Fur follicles are actually very similar to our own hair follicles in that both possess something called sebaceous glands. The main function of these glands are to produce an oil, called sebum, that protects the hair and keeps the skin resilient. When these glands become clogged the sebum can't be excreted as it normally is. Instead, it collects in the gland, forming a pustule, aka a pimple.
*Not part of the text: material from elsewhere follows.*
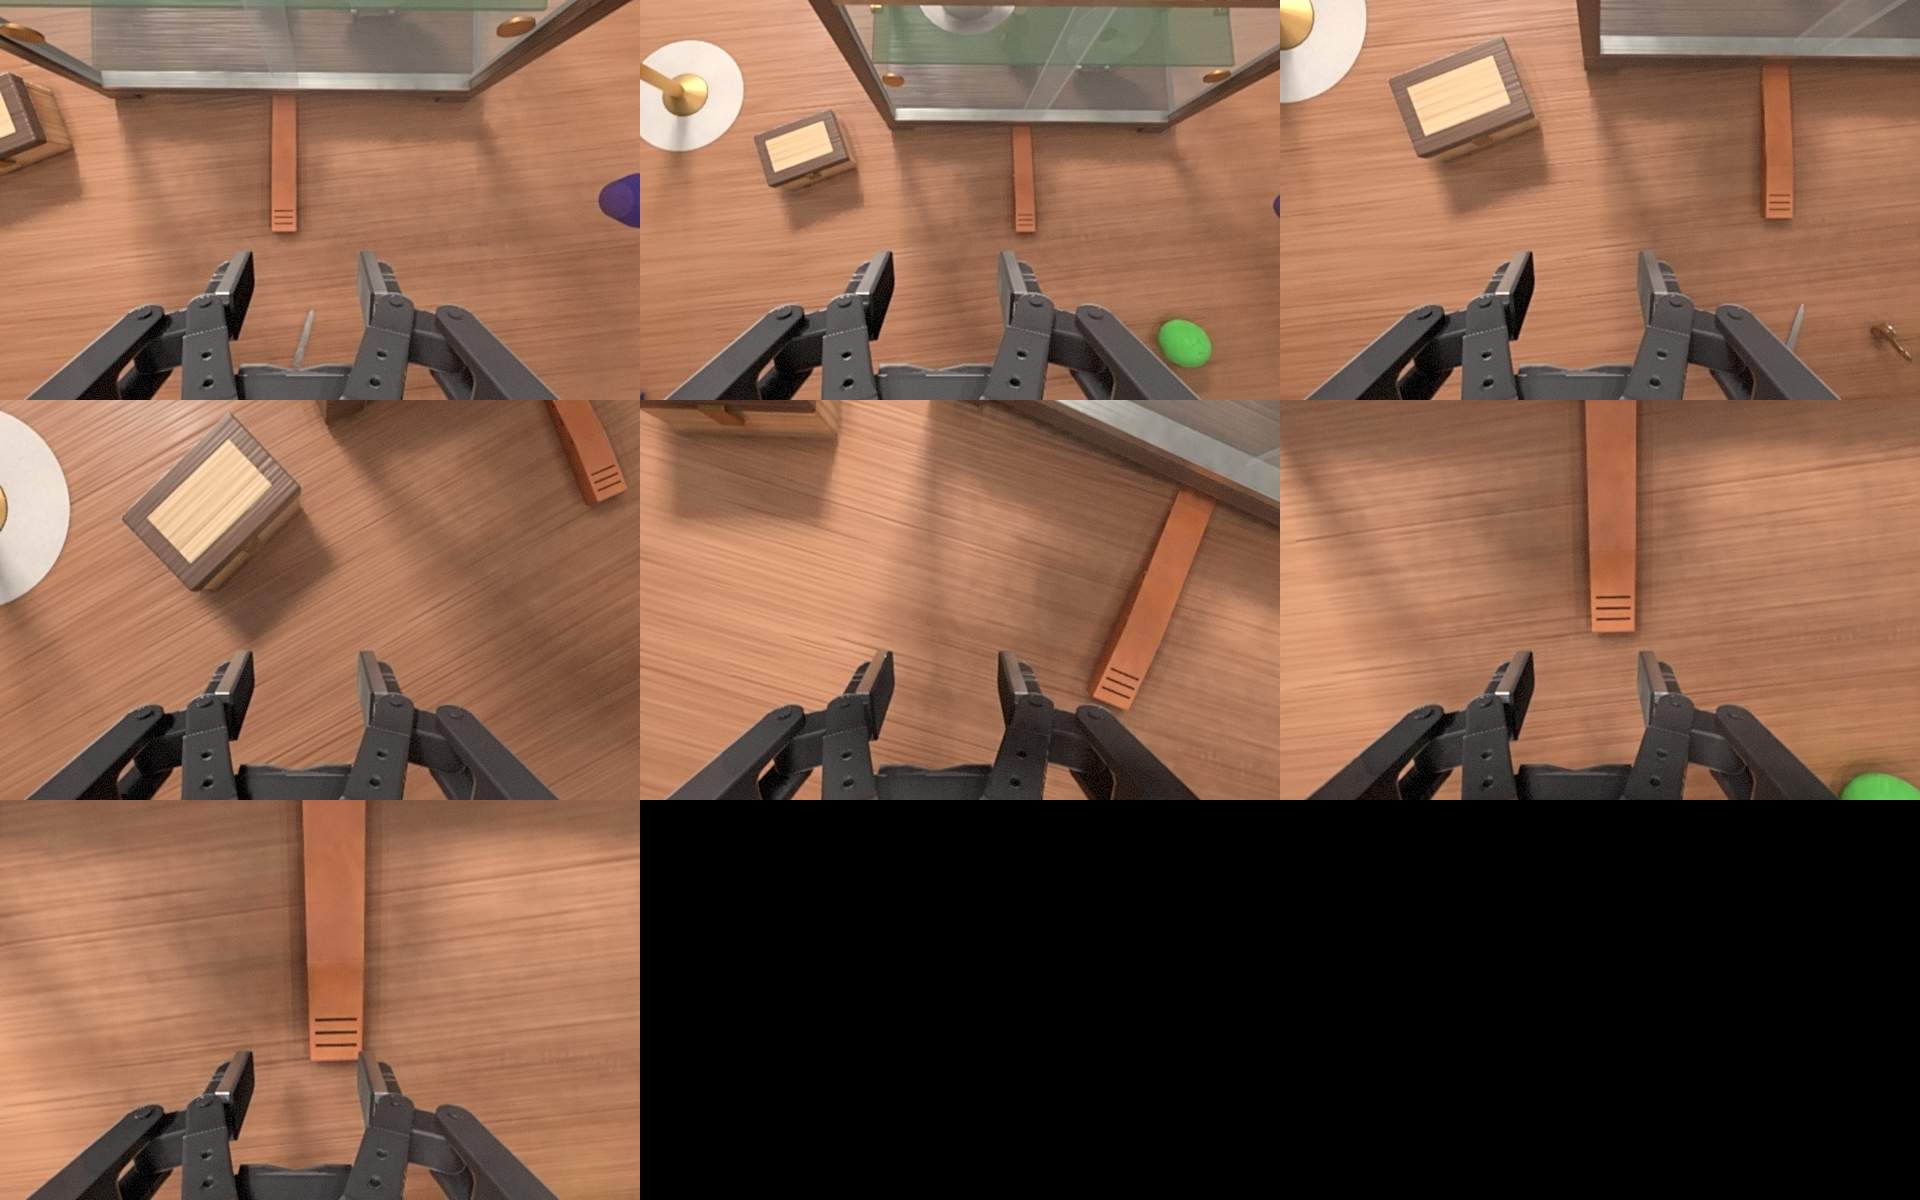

Just like us, dogs can get whiteheads, blackheads, and enclosed pimples as well. Regardless of the type of pimple, though, the cause is always a blocked fur follicle. The differences arises in the degree the follicle is clogged and how deep the clog is located. The most common locations for your dog to break out in zits are the muzzle, chest, and genital area.

Why Do Dogs Get Pimples?

While hormonal change is the most common reason we get pimples, it's actually not the most common reason dogs get them (although hormones can be a contributing factor). Certain breeds are just genetically predisposed to getting pimples. Boxers, English bulldogs, and Great Danes are just a few breeds that break out a little more frequently than other dog breeds.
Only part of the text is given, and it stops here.